Man shot after driving stolen SUV at Pierce County political candidate has been sentenced
A 41-year-old man who was shot after driving a stolen SUV at a former Pierce County Council candidate in 2022 outside a Tacoma homeless encampment has been sentenced to prison.
Scott Ryan Stacy pleaded guilty Jan. 17 in Superior Court to felony unlawful possession of a stolen vehicle and reckless endangerment. Judge Edmund Murphy sentenced him to three years, seven months for the stolen vehicle charge, and Stacy received a suspended sentence on his second count, a misdemeanor.
Stacy originally was accused of second-degree assault for the May 30, 2022 incident outside an encampment near Cheney Stadium. According to court records, prosecutors asked the court to amend the charge to secure resolutions in two cases and because of evidence concerns if the matter had proceeded to trial.
Josh Harris, who was running on a law-and-order platform for a seat on the County Council and later lost in the primary election, had gone to the encampment with three other people to recover stolen property. According to court records, multiple Tacoma Police Department officers responded after Harris called police because a woman living in the wooded area told him that Stacy had threatened his family.
After officers entered the encampment, records state, Harris heard a loud bang that he told The News Tribune he thought was the sound of Stacy’s vehicle, a Honda CR-V, hitting an object. Harris said he then heard officers yelling and a vehicle driving up a trail toward him at high speed.
Harris said he fired multiple gunshots at the vehicle because the driver was coming directly at him and he feared for his safety because he had nowhere to run. Stacy was shot in the hand and face. Pierce County prosecutors later determined that the shooting was justified because Harris fired in self-defense.
The SUV stopped and headed another direction toward police, according to Harris, and witnesses told the newspaper Stacy crashed into a cement barrier. Stacy fled in the vehicle and was arrested the next day after a 911 caller reported the man had returned to the homeless encampment and was trying to treat gunshot injuries on his face. Firefighters transported him to a hospital before he was booked into jail.
The Tacoma Police Department’s investigation of the shooting was later handed over to the Kitsap County Sheriff’s Office because of Harris’ close ties with Tacoma police. He bailed out the three officers who were eventually acquitted in the in-custody death of Manuel Ellis, and Tacoma’s police union endorsed Harris’ campaign.

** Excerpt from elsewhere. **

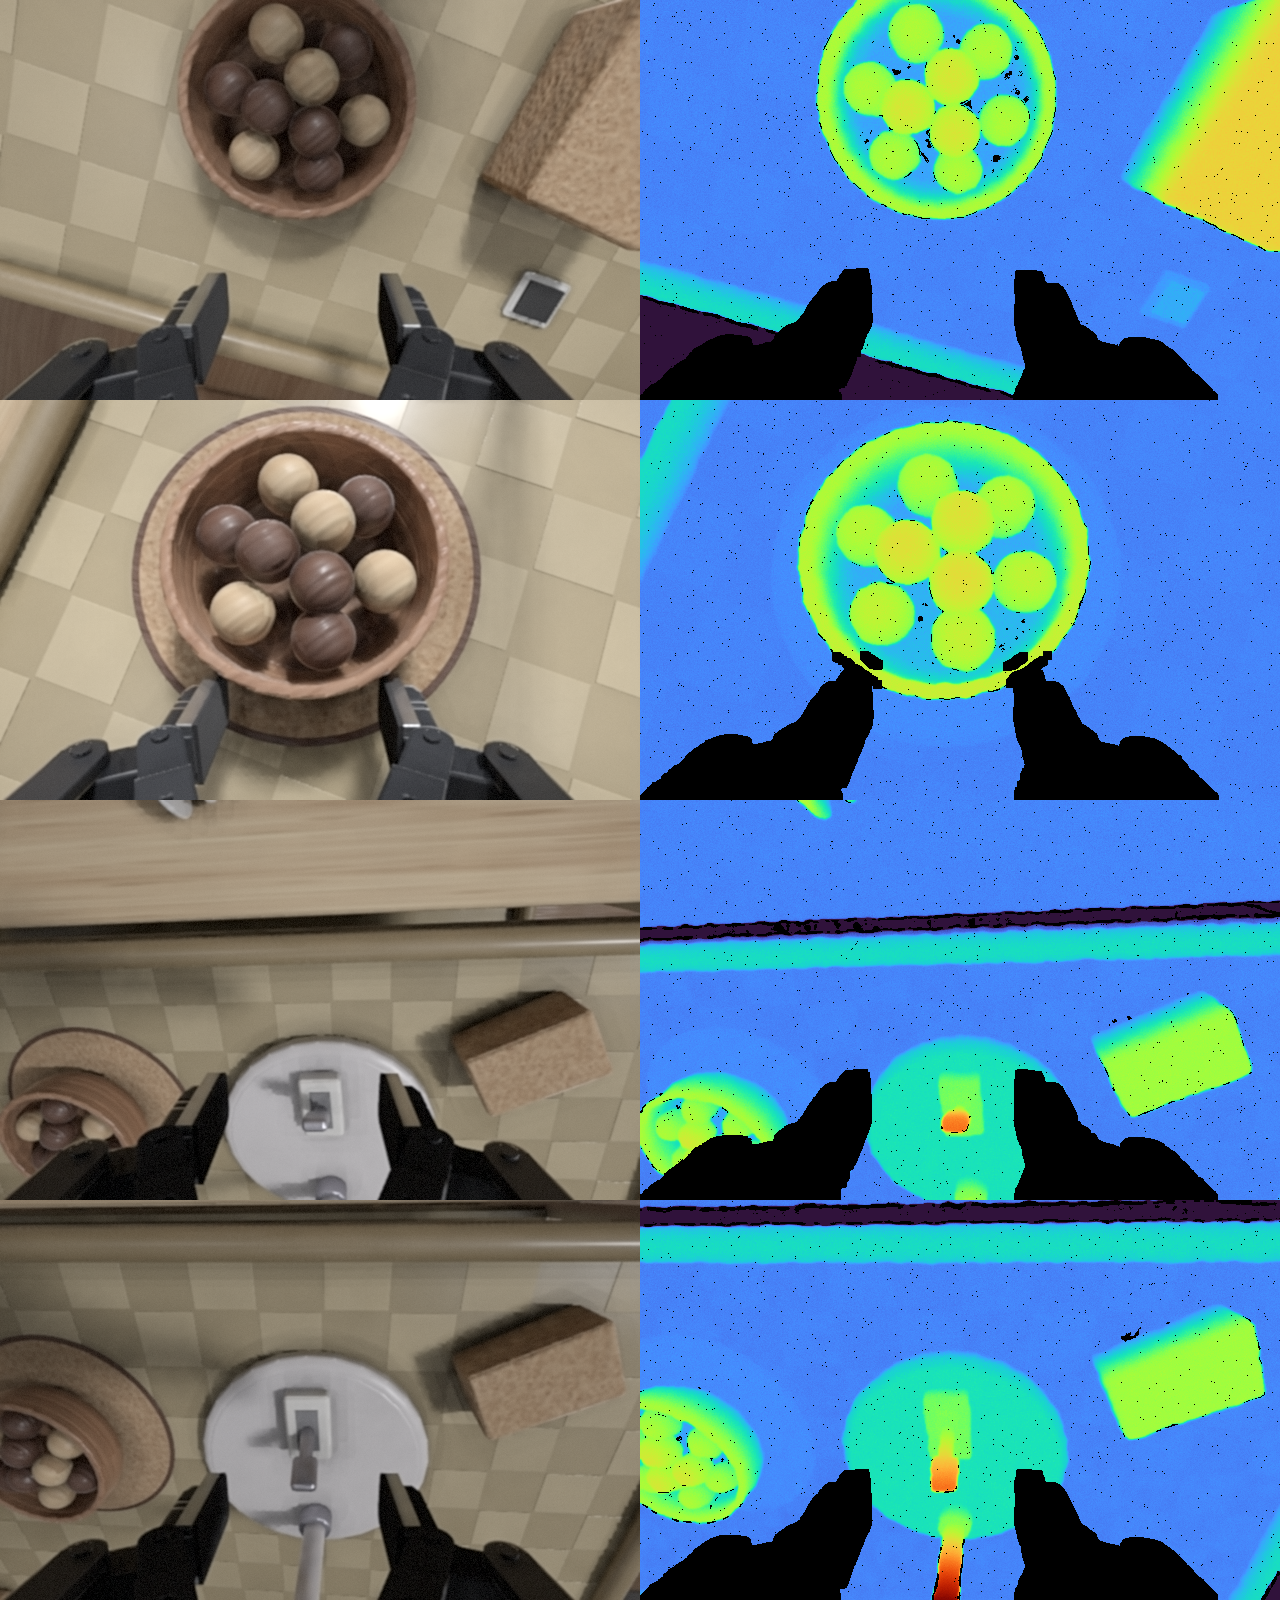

Harris asked the sentencing judge to give Stacy the longest sentence he could in a victim-impact statement submitted to the court last week. The maximum sentence in such cases is 10 years in prison. Harris wrote that he was a man of second chances, but he said the community needed to be protected from someone like Stacy while detailing some of his lengthy criminal history.
“I had nowhere to run and had I not been armed I would have been seriously injured or killed,” Harris wrote. “And after he hit the retaining wall block in front of me, he proceeded in reverse almost hitting 2 of the officers again.”
Stacy has 10 prior felony convictions and 24 misdemeanor convictions between 1993 and 2018 in the Puget Sound area, according to court records.
Harris’ background also includes criminal convictions. He regained the right to own a firearm in 2013 following a felony theft conviction in 2003 stemming from altered checks for maintenance work he performed.
Stacy also pleaded guilty Jan. 17 to second-degree attempted burglary in a separate case from March 2022 when he and another man broke into a lot for a metal fabricator in South Tacoma. Judge Murphy sentenced Stacy to 43 months in that case. The time will be served concurrently with his other conviction for unlawful possession of a stolen vehicle and reckless endangerment.